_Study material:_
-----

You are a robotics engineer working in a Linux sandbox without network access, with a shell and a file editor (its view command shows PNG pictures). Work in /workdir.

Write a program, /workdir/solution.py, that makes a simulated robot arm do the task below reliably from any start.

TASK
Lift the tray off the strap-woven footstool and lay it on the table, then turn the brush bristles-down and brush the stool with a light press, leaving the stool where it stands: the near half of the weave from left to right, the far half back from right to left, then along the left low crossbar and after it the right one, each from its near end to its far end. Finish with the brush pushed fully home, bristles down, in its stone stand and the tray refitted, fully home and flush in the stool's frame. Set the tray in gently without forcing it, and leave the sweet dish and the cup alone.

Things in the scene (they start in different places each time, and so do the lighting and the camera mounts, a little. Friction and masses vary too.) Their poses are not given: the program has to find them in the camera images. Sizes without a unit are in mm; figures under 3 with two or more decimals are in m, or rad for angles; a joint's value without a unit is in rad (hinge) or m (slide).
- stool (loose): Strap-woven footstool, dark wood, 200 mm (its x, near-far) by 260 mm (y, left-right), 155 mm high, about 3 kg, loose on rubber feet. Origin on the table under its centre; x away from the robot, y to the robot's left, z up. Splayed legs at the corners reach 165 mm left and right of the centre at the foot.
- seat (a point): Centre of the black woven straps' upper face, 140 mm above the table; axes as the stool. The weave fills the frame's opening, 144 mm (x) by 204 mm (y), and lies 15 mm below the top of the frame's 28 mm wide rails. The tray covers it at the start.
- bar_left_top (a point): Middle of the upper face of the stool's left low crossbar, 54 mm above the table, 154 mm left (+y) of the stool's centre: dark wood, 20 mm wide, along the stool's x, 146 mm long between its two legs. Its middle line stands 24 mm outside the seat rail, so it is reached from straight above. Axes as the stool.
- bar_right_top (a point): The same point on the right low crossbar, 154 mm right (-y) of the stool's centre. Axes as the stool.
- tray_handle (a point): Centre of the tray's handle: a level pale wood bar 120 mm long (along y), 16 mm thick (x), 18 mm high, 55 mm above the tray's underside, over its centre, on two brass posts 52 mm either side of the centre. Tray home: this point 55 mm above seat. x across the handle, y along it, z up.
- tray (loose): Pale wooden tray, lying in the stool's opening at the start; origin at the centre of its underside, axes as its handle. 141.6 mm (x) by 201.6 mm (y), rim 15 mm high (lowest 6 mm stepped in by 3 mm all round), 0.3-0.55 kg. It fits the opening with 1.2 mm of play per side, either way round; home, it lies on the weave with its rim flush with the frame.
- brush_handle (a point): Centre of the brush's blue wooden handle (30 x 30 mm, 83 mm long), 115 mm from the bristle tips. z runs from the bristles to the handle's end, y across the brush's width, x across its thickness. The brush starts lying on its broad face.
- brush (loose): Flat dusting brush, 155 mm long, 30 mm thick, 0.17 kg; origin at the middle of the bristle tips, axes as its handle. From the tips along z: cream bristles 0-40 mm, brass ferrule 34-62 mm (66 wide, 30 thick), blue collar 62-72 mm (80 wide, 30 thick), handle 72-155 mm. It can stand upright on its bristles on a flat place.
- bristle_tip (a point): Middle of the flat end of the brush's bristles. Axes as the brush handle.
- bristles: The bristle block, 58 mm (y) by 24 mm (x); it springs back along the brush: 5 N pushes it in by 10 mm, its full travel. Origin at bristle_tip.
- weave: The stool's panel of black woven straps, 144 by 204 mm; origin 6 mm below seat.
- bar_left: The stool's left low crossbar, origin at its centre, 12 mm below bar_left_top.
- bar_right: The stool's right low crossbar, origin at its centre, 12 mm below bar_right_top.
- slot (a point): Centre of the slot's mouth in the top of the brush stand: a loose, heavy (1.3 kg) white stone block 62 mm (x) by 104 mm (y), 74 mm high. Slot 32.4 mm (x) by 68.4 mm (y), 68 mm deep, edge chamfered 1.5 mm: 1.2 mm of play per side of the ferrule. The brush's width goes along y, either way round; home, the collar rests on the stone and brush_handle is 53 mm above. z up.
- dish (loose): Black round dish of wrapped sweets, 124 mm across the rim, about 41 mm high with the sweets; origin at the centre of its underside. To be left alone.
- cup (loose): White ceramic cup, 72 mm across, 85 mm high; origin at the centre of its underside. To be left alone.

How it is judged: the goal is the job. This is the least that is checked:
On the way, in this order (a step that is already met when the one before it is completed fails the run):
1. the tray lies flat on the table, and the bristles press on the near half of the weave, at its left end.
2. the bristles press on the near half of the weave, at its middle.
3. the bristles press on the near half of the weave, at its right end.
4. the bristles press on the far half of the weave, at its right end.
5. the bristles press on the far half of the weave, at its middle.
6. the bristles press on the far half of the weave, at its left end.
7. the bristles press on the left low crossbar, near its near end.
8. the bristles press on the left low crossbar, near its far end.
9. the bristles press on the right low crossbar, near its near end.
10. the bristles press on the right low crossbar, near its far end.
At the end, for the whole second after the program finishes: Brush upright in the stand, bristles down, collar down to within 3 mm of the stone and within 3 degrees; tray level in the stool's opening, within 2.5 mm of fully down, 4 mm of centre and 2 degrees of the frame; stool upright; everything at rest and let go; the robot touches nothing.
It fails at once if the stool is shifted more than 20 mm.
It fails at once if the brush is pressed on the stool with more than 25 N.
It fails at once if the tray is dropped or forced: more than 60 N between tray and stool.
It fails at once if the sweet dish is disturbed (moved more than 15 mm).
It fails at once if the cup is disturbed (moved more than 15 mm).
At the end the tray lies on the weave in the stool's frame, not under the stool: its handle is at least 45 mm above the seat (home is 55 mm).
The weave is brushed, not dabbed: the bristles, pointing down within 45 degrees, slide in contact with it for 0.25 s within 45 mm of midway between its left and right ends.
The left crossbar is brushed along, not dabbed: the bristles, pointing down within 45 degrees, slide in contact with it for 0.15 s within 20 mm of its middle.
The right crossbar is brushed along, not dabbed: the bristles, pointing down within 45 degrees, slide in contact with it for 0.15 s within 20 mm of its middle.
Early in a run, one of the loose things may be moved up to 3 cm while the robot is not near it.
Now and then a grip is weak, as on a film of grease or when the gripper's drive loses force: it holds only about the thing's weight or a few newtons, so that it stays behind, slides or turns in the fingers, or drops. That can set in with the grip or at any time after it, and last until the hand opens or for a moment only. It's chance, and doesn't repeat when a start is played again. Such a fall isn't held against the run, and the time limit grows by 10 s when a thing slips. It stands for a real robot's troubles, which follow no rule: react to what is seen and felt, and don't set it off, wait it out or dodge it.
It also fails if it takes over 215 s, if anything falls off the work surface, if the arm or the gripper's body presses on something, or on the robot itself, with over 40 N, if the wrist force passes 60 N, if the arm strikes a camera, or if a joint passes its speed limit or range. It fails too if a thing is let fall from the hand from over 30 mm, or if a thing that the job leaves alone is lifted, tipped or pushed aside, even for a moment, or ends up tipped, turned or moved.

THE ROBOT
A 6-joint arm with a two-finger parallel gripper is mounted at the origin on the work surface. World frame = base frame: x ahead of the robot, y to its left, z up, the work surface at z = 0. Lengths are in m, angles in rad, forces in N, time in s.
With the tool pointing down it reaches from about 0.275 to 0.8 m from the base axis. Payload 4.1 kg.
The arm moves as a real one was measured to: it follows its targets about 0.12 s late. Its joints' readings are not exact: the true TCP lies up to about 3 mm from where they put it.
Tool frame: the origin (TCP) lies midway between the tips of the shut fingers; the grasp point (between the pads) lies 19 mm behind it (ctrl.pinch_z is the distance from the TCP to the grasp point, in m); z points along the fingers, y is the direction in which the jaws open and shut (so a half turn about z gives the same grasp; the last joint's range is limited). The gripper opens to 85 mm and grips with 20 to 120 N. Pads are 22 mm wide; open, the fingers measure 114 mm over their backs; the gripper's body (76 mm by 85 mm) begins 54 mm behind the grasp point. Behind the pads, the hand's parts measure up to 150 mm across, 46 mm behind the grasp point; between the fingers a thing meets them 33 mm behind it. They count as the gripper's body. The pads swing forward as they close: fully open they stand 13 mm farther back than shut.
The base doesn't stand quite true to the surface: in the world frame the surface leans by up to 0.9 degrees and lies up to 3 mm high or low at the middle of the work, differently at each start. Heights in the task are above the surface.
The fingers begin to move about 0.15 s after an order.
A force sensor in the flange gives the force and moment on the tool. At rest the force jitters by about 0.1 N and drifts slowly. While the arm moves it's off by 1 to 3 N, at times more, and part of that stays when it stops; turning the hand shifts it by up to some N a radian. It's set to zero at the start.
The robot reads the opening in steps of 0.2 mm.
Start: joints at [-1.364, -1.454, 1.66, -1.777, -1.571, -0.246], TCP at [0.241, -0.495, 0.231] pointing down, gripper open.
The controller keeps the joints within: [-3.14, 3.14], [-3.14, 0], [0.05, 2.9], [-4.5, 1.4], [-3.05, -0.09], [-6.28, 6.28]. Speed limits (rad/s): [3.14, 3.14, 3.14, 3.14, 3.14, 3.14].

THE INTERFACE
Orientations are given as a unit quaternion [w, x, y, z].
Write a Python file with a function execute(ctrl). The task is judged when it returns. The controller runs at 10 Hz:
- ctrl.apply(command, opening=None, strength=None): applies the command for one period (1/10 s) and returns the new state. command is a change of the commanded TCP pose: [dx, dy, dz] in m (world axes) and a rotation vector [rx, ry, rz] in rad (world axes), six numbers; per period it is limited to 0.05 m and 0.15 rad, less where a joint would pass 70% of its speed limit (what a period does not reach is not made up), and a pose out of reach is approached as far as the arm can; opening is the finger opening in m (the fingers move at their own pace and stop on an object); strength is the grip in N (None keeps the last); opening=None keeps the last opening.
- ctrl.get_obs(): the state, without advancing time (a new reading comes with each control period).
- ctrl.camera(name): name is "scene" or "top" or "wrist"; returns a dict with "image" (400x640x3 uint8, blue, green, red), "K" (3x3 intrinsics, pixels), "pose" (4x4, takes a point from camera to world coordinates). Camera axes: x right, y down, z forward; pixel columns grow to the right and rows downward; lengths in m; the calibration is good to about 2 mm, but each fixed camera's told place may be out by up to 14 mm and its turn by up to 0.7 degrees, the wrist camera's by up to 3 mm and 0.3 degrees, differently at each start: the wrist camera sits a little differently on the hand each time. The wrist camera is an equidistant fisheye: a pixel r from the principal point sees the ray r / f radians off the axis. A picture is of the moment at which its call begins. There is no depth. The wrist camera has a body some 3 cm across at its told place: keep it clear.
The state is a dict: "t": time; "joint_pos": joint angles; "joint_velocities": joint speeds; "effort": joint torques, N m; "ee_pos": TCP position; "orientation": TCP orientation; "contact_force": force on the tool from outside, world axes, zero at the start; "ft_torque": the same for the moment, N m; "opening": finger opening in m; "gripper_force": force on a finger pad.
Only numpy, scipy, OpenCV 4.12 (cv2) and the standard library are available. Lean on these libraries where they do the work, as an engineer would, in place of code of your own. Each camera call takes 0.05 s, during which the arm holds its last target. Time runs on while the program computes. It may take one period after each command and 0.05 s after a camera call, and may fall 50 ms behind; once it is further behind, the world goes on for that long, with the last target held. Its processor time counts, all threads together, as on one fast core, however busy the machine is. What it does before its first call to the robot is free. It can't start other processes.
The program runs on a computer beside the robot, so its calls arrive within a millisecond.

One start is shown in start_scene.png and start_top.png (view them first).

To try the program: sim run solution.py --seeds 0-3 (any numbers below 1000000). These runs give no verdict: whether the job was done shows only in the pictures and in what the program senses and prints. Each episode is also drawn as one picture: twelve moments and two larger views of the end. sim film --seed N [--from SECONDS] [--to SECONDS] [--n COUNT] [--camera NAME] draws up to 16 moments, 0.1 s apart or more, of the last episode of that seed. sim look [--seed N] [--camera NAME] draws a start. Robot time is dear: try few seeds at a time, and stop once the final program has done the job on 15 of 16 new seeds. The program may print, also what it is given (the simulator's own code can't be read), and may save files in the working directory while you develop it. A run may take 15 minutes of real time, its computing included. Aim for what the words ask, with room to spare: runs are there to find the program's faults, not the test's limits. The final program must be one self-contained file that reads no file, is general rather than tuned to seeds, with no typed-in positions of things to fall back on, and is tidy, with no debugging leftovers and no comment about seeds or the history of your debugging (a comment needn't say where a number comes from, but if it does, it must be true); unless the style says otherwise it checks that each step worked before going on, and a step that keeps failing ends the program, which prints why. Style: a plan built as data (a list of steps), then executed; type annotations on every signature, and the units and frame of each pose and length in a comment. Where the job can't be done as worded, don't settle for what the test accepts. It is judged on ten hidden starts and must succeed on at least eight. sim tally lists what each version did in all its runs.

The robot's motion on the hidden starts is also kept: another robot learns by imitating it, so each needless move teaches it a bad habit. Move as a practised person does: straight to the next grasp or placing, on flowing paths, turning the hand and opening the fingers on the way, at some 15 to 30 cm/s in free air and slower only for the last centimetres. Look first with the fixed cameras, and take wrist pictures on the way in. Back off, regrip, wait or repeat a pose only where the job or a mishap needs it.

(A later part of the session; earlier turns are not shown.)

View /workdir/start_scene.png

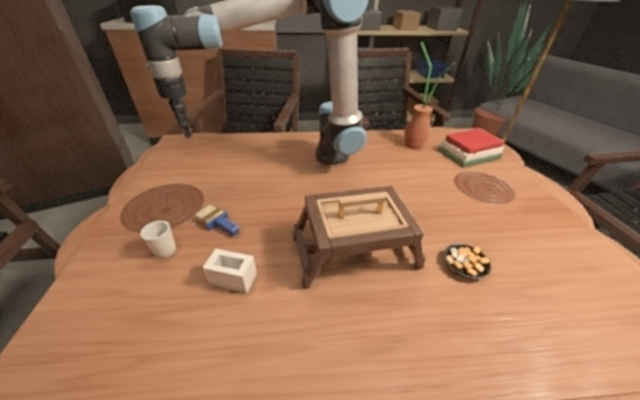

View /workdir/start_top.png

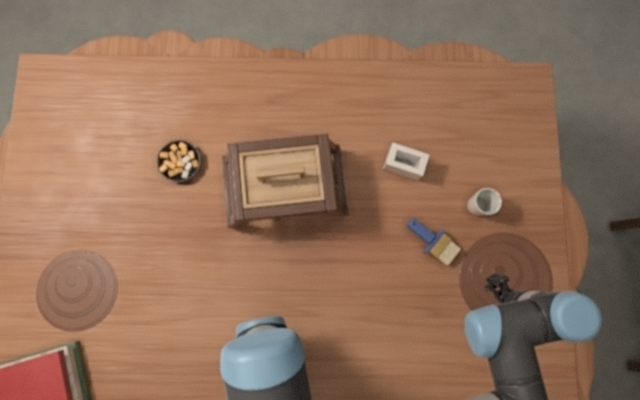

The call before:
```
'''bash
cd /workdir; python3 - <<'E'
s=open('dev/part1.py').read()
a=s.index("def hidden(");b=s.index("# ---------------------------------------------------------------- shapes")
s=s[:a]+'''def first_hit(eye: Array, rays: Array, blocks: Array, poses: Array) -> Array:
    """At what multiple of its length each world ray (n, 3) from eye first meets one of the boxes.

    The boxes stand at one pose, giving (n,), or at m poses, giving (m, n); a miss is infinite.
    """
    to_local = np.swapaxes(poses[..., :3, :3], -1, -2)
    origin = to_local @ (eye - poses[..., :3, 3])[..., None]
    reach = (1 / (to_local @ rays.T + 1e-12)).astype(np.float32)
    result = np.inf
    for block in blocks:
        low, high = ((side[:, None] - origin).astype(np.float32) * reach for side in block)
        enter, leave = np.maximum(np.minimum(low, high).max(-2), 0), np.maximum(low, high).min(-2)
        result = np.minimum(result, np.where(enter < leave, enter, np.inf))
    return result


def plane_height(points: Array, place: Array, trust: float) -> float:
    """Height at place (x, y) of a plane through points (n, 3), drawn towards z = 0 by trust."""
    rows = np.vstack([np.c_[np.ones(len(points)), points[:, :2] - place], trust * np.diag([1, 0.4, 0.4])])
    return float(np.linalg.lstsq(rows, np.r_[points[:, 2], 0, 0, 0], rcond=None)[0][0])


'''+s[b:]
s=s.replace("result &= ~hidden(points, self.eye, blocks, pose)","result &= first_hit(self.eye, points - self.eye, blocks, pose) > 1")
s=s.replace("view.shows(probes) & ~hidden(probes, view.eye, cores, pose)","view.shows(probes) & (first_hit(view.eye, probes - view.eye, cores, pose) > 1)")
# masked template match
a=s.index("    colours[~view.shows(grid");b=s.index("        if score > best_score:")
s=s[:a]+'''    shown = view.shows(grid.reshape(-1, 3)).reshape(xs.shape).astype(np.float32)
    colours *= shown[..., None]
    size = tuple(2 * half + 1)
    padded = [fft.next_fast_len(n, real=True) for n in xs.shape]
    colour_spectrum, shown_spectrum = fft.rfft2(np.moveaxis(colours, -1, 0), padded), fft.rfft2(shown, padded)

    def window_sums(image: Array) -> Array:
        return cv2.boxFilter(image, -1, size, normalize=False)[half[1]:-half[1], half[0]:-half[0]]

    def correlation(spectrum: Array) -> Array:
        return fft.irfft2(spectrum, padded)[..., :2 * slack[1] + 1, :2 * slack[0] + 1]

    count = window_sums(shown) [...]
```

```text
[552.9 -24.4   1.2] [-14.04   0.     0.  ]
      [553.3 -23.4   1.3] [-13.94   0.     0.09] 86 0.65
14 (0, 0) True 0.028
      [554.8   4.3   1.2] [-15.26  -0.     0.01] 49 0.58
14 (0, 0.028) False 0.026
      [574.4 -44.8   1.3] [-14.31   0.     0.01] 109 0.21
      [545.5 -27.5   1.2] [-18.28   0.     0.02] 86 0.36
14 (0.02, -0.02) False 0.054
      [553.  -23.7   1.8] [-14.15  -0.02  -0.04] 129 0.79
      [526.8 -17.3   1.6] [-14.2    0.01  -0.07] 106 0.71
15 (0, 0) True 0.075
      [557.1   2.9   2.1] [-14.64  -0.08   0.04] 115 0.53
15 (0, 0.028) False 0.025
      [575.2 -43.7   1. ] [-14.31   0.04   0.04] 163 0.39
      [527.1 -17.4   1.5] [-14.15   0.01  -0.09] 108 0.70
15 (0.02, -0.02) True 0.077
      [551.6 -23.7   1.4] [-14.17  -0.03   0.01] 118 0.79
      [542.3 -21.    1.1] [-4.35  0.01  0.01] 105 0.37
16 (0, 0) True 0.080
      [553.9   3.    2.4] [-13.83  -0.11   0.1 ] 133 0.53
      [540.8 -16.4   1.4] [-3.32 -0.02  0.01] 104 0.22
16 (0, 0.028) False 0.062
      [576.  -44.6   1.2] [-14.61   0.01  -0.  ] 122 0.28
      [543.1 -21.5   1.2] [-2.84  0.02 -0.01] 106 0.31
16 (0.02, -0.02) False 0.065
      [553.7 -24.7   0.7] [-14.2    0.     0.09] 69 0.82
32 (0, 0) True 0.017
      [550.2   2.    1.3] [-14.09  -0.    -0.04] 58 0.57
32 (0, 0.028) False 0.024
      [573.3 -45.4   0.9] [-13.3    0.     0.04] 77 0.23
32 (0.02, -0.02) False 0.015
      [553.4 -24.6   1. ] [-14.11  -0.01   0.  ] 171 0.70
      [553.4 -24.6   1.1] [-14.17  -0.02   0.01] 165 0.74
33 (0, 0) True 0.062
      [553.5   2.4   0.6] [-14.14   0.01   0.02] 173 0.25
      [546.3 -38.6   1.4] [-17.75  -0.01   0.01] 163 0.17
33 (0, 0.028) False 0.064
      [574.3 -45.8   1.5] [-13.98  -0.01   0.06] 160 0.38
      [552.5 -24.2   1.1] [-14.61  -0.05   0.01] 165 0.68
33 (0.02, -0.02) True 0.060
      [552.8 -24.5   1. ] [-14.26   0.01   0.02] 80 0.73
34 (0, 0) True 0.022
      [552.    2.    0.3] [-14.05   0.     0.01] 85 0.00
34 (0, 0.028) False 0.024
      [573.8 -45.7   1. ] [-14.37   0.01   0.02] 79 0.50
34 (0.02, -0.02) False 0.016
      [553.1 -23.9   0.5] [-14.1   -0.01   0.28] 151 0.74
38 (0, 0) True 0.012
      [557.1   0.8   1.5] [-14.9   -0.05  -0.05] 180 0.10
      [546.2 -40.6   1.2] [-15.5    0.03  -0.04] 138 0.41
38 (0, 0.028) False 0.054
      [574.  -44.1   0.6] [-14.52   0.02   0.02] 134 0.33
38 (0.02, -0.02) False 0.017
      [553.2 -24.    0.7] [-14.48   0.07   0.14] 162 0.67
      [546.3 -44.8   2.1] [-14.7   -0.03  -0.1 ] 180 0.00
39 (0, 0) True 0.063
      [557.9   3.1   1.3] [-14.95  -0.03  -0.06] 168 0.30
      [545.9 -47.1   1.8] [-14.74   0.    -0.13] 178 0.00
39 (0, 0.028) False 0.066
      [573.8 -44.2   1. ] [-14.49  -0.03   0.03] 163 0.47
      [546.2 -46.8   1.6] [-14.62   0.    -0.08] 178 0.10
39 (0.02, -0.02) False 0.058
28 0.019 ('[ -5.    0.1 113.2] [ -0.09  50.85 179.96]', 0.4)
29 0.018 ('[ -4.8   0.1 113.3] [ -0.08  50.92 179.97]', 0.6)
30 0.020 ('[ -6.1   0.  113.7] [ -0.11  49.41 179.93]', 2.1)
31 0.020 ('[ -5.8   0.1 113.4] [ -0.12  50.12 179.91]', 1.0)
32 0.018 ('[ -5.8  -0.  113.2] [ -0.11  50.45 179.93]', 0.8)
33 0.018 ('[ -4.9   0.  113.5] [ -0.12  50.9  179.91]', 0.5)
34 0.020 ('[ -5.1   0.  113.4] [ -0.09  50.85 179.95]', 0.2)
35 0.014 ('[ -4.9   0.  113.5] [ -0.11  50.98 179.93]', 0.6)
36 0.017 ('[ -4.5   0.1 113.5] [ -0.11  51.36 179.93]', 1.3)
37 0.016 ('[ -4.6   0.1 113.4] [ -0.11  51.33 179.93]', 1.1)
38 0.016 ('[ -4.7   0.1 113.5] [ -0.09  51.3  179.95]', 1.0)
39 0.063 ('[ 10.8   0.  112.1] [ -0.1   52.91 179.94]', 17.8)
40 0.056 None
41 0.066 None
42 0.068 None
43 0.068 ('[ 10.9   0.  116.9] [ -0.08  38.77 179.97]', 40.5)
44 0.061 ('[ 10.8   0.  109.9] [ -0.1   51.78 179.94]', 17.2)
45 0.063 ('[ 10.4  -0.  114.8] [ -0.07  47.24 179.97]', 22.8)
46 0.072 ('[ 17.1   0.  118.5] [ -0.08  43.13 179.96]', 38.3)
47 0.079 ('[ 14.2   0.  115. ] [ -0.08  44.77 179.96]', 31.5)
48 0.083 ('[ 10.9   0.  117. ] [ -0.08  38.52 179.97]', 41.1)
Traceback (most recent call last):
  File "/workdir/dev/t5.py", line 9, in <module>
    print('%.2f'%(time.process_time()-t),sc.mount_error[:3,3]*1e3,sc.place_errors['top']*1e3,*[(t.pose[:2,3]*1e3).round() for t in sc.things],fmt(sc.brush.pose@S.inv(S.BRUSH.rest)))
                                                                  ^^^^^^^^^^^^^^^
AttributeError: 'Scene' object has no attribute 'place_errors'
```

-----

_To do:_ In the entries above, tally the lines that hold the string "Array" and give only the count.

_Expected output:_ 4